Вся картина приковывала взгляд, но, как мне показалось, в ней был преднамеренный перебор, она не только трогала, но и пугала. Позы, выражение горя, заставили меня вспомнить первое знакомство с «Пьетой» Микеланджело — работы настолько знаменитой, что теперь нам трудно непосредственно воспринимать ее, разве что в ранней молодости. Я видел ее в первой поездке по Италии после колледжа, тогда она еще не была за стеклом, и меня отделял от нее только канат и расстояние футов в пять. Дневной свет, падая на Марию и Иисуса, окрашивал их в разные тона, как если бы оба тела были живыми, словно кровь билась в жилах не только горестной матери, но и недавно умершего сына. Невероятно трогало то, что он не был мертвым. Для меня, неверующего, в том было не предвестие воскресения, а отражение ужаса Марии и воспоминание потрясающей реалистичности момента, который так часто наблюдаешь в больнице, когда молодая жизнь обрывается какой то ужасной травмой. В тот миг я понял, что отличает гения от всех остальных.
Больше всего поразило меня в полотне Роберта, что оно было сюжетным, между тем как все прежние виденные мной изображения этой дамы были портретами. Но что это за сюжет?
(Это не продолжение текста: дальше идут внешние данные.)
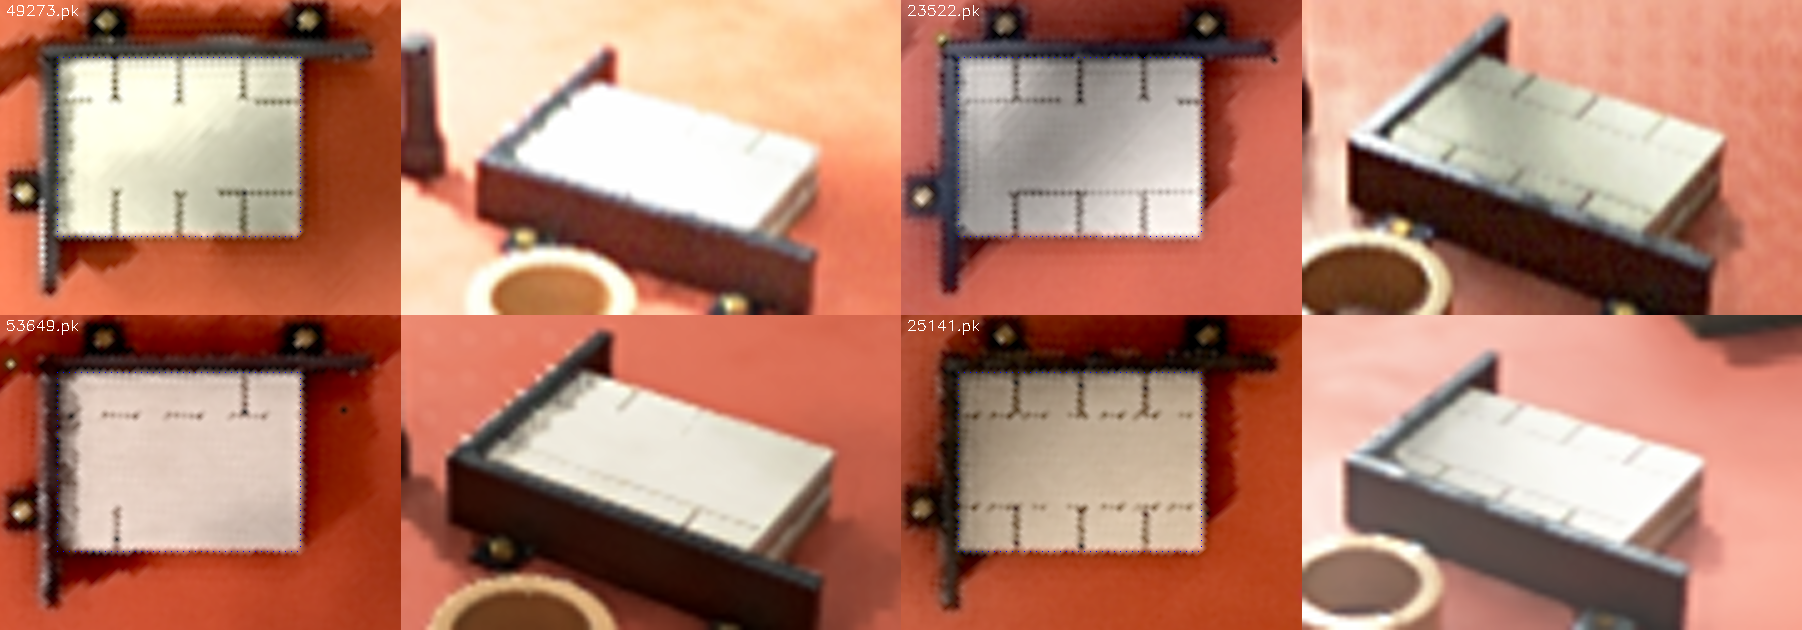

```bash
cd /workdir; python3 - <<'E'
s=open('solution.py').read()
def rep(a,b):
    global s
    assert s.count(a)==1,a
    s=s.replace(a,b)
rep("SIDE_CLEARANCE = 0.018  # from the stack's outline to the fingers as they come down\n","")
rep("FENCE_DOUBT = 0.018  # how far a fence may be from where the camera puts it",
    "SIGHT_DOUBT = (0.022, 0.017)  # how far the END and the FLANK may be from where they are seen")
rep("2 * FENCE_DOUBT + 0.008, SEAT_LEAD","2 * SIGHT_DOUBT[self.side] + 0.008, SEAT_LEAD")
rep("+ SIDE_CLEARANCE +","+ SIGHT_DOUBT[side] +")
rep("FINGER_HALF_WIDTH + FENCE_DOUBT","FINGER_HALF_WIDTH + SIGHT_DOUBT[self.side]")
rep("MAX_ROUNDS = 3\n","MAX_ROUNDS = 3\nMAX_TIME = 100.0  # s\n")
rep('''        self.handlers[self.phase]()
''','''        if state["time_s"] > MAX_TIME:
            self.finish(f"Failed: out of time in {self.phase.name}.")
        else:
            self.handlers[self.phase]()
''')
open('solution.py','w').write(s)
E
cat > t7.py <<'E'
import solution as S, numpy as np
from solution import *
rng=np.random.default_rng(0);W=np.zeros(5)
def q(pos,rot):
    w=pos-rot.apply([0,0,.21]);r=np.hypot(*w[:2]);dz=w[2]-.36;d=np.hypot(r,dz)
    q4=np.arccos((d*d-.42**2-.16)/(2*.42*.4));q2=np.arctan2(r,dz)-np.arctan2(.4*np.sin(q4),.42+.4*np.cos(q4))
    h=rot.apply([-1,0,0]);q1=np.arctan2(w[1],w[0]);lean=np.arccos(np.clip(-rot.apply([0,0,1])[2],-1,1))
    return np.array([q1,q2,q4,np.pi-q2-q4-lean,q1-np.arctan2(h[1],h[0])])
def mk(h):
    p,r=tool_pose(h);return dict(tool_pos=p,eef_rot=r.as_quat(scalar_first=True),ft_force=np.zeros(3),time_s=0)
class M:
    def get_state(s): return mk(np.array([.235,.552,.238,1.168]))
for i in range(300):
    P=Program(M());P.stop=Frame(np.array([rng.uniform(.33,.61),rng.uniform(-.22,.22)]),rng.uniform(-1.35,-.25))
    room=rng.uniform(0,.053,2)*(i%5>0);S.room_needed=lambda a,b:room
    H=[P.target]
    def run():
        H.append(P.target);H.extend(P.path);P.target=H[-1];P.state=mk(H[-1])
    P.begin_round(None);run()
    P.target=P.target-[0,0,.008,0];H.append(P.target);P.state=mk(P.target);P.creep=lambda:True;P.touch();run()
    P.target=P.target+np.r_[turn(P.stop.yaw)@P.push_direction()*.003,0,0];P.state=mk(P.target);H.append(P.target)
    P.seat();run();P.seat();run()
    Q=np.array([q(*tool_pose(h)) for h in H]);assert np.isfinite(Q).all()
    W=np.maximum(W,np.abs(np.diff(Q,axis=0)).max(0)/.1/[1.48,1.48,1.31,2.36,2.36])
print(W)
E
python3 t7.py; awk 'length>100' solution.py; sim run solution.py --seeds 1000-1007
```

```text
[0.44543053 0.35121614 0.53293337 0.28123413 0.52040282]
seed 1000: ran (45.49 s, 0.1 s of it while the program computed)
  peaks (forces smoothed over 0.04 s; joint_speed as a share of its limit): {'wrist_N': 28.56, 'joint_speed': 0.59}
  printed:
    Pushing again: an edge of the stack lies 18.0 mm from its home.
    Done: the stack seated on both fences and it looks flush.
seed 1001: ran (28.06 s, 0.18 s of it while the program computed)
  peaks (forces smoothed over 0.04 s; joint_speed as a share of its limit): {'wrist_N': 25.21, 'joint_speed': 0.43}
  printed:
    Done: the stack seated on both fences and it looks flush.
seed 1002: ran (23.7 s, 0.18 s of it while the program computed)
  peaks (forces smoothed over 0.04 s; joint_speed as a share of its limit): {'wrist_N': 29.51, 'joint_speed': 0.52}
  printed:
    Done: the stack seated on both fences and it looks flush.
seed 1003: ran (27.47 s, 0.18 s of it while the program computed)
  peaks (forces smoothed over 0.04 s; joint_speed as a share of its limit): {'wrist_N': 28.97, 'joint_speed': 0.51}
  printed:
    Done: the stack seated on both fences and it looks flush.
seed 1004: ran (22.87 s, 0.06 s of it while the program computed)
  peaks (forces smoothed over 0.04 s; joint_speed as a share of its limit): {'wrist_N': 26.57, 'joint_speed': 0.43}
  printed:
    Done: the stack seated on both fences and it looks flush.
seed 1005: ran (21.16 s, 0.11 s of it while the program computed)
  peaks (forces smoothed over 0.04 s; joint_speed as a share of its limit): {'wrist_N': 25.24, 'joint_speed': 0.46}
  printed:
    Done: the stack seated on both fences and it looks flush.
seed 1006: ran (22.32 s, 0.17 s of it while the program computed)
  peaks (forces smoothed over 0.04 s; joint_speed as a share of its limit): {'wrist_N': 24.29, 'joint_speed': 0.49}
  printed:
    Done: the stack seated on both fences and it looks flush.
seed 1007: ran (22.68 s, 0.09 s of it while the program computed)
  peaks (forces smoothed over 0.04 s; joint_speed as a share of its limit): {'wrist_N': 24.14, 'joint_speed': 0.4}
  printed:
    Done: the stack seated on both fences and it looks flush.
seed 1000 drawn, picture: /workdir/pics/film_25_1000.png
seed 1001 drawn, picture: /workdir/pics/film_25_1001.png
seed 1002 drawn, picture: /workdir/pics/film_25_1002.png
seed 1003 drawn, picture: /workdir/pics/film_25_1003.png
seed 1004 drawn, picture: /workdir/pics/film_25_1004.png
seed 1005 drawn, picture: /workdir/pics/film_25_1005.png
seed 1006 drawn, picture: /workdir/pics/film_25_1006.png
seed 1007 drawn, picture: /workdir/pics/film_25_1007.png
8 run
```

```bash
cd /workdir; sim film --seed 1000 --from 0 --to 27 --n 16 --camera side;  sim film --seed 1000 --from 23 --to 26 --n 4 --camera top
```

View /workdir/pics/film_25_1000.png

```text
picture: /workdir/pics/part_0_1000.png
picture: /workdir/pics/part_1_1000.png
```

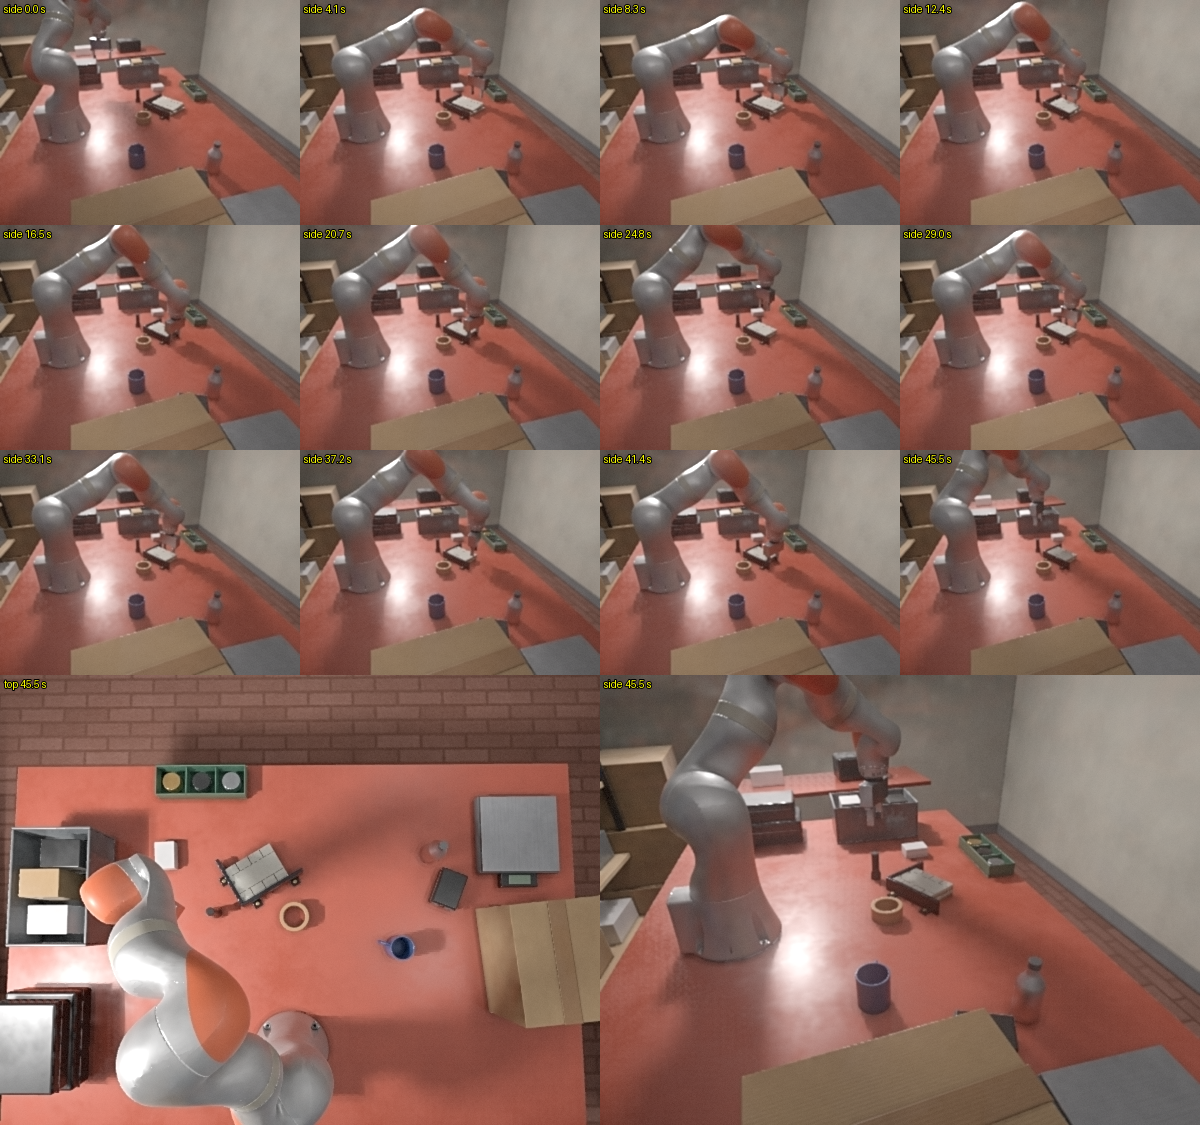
Возможно, Роберт все же писал не с натуры, я вспомнил, что Кейт рассказывала, как он иногда черпал вдохновение в собственном воображении. Или, может быть, он работал с натурщицами, но выдумал сюжет, — одежда девятнадцатого века говорила в пользу этой теории. Не приснилась ли ему его героиня, держащая на руках убитую мать? Возможно даже, что он писал свою собственную светлую и темную сторону, две половины души, разделенные болезнью. Я не ожидал от Роберта Оливера сюжетных работ.
— Вам тоже не нравится? — не без удовольствия спросил Альберт.
— Очень технично, — отозвался я. — А которая ваша?
— О, она на той стене, — сказал Арнольд, указывая на стену у меня за спиной, у двери.
Он встал перед картиной, скрестив руки. Это была абстракция: большие голубые квадраты переливались из одного в другой, отсвечивали серебристой дымкой, как если бы от брошенного в воду камня разошлись квадратные волны. Действительно, довольно привлекательная работа. Я с улыбкой обратился к Арнольду:
— Эта мне действительно нравится.
— Спасибо, — весело откликнулся он. — Я сейчас работаю над желтой.